I upgraded my laptop to Ubuntu Linux 5.10 from 5.04 over the weekend. It was as simple as changing ‘hoary’ to ‘breezy’ (I dislike codenames–version numbers are so much more immediately comprehensible, but whatever) in /etc/apt/sources.list
, running two commands, and waiting for a couple of hours while new packages were downloaded and installed. There should be a GUI for distribution upgrade. One may exist–I didn’t look.
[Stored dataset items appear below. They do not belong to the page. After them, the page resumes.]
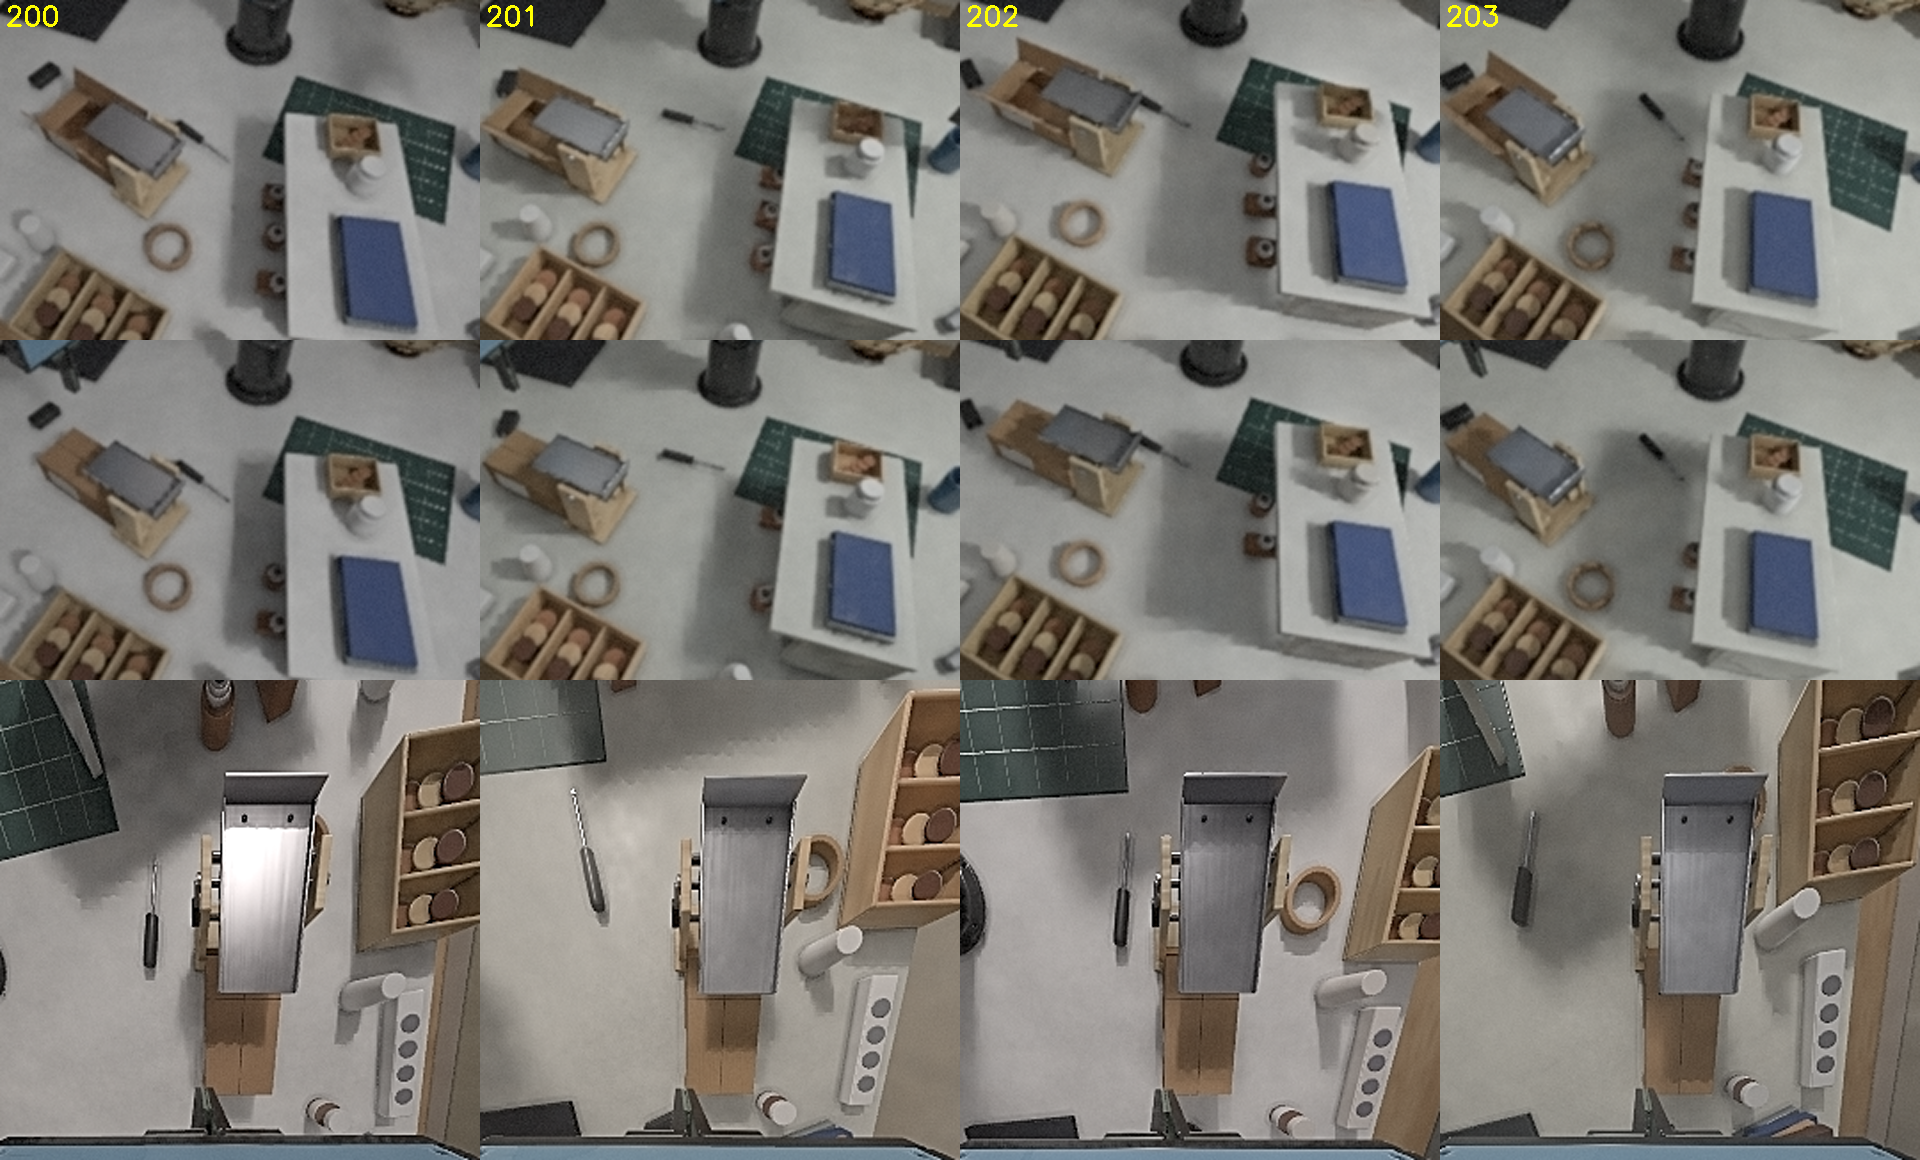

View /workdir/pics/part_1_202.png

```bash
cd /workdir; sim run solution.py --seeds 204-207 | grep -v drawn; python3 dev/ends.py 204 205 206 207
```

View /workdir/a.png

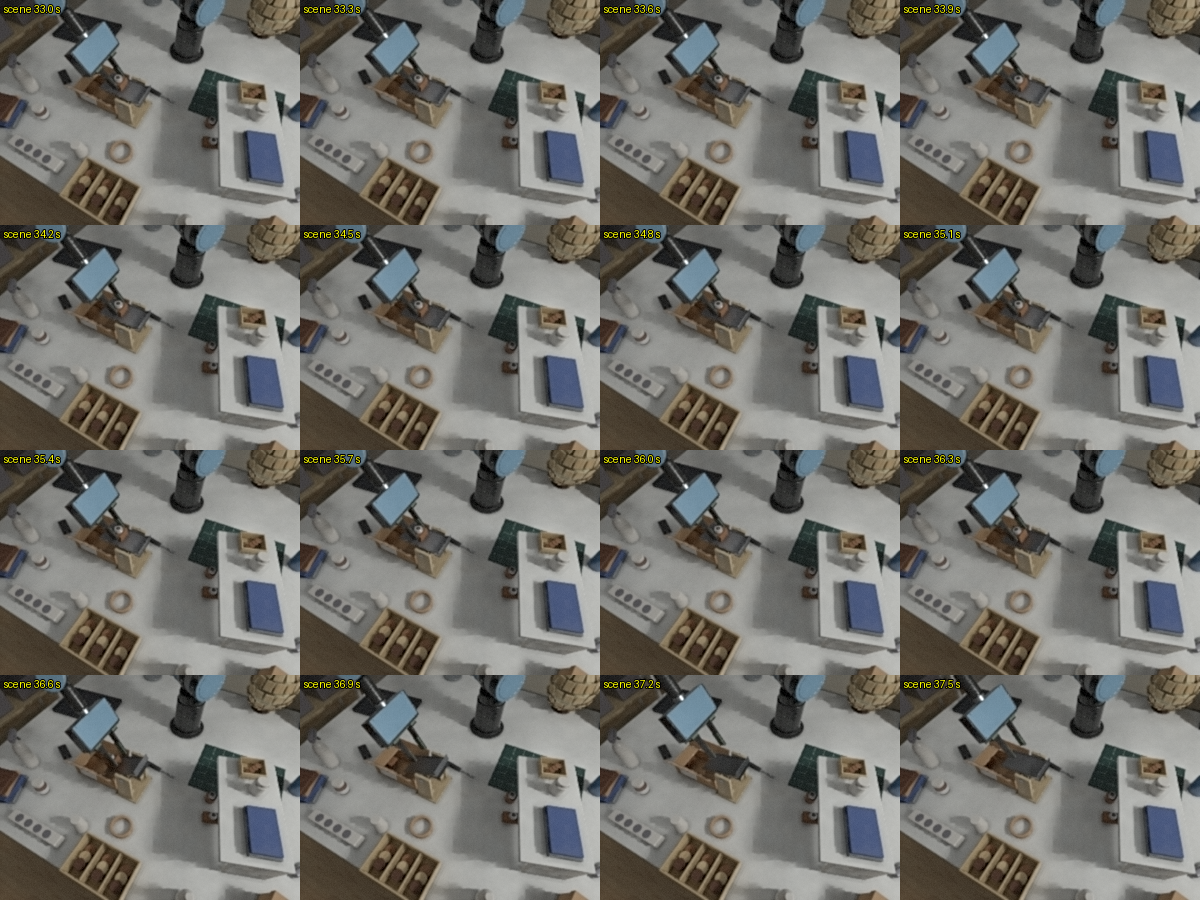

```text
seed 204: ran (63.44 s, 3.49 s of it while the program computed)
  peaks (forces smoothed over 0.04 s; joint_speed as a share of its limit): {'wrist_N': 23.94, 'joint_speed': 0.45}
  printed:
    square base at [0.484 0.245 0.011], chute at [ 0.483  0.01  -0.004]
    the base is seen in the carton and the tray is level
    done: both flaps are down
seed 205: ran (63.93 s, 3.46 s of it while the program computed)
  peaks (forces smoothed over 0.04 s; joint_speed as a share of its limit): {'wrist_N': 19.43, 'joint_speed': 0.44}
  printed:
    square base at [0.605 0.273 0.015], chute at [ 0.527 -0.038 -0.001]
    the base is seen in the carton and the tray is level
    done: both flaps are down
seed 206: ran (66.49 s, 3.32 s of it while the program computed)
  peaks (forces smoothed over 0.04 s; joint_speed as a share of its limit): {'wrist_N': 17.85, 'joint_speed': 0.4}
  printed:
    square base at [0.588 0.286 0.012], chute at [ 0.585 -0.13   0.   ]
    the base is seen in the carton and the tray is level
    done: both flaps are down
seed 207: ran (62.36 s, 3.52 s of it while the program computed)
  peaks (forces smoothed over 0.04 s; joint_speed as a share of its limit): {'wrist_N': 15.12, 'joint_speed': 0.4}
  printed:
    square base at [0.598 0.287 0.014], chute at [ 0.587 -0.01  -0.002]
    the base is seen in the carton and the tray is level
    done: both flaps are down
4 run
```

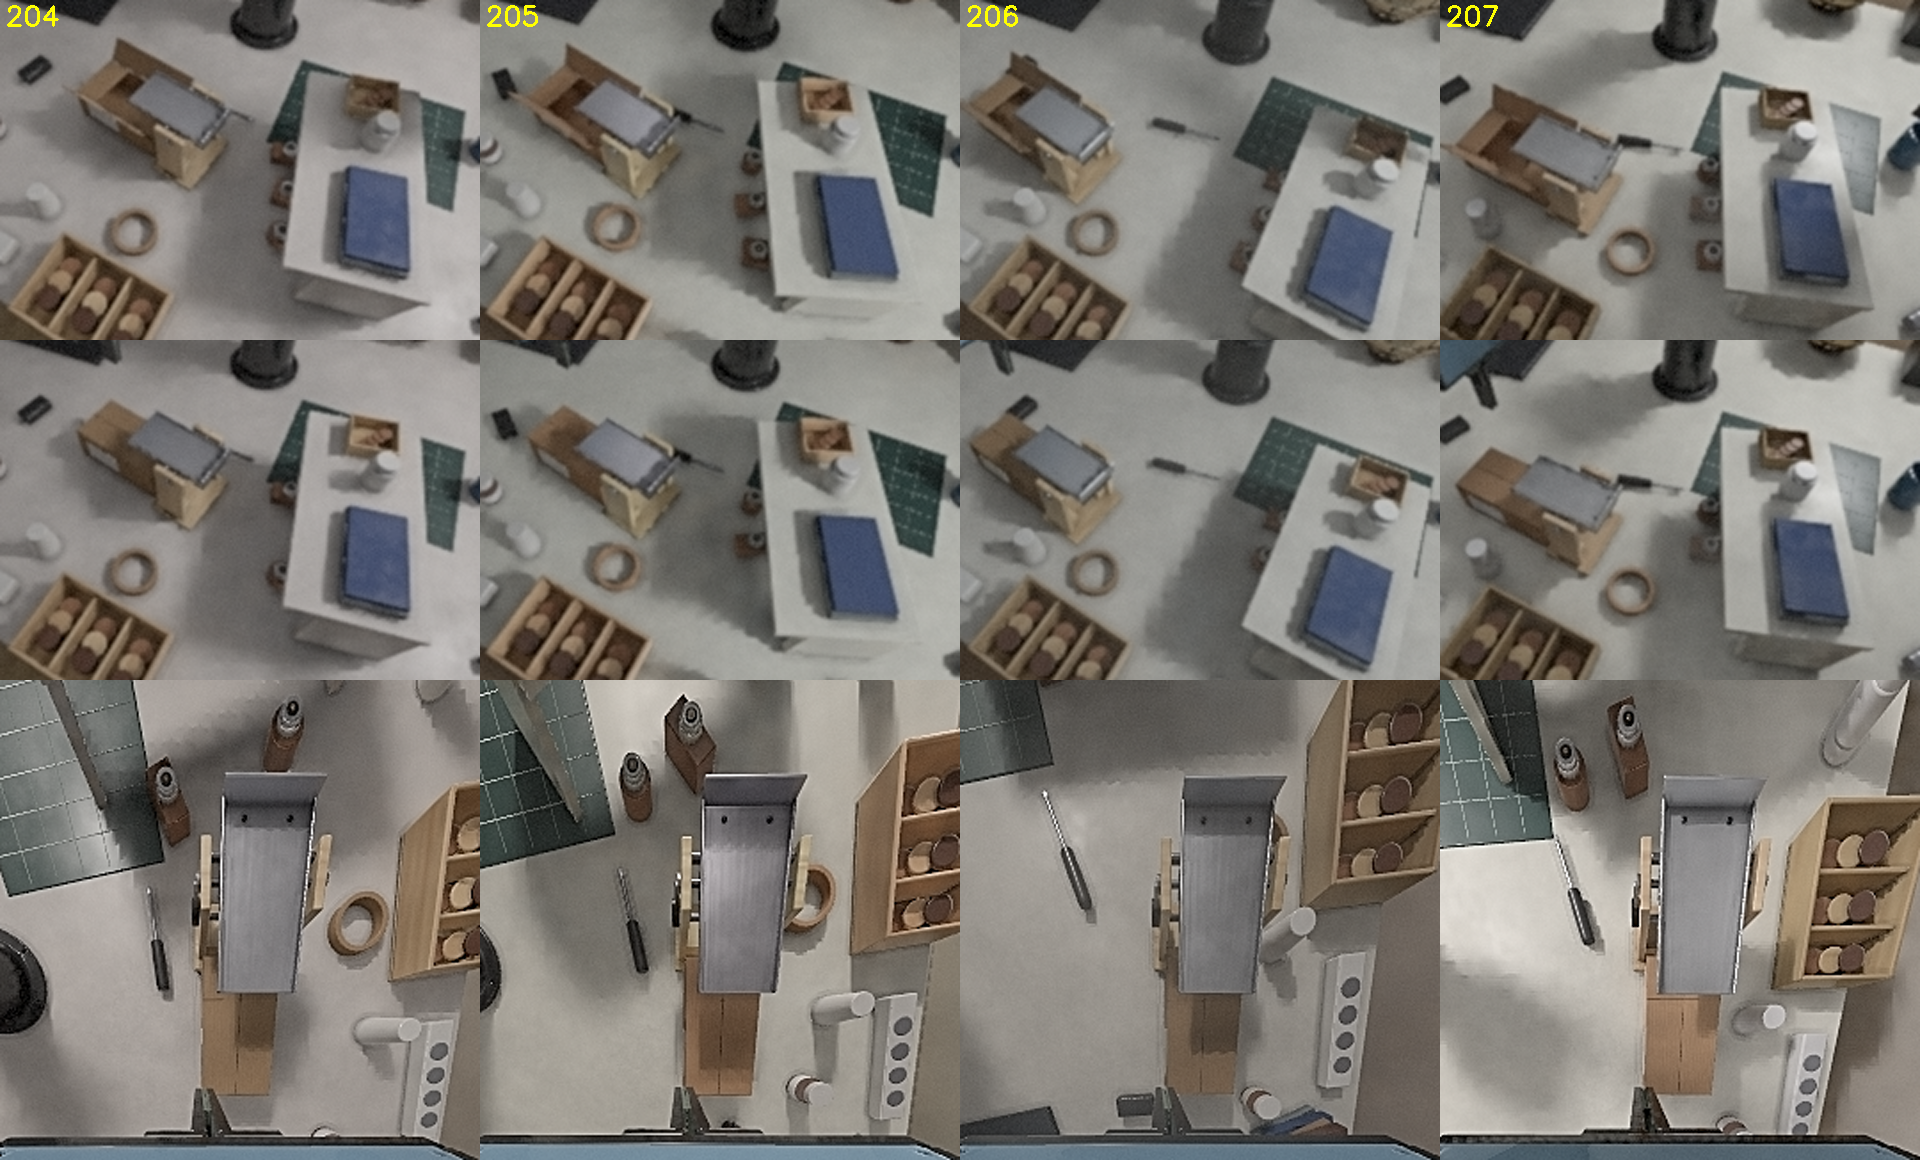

Everything still works, with no post-upgrade manual fixing needed. Evolution seems a little better behaved, and I’m now running the current version (2.4.1) so have little excuse for not filing bugs.
The most noticable change is Evince as the default PDF viewer. Evince feels much faster than xpdf or AcroRead. I’m guessing that Evince is used to render PDF thumbnails on the desktop, a nice touch.
I’m happy to see Ubuntu become a juggernaut, which helps address one of Asa Dotzler’s well thought out essays on why Linux is still not ready for mass desktop adoption:
[T]there needs to be a lot more cross-distro compatibility or a lot fewer distros. This will make it much easier for software vendors to target the Linux platform and will make it much easier for Regular People to “shop around” for software.
I would modify that slightly: there needs to be one desktop distribution that people can install and vendors support without thinking (there will always be thousands of niche distributions).
Now if rent-a-dedicated-server businesses would start offering Ubuntu Server I’d be rather happy.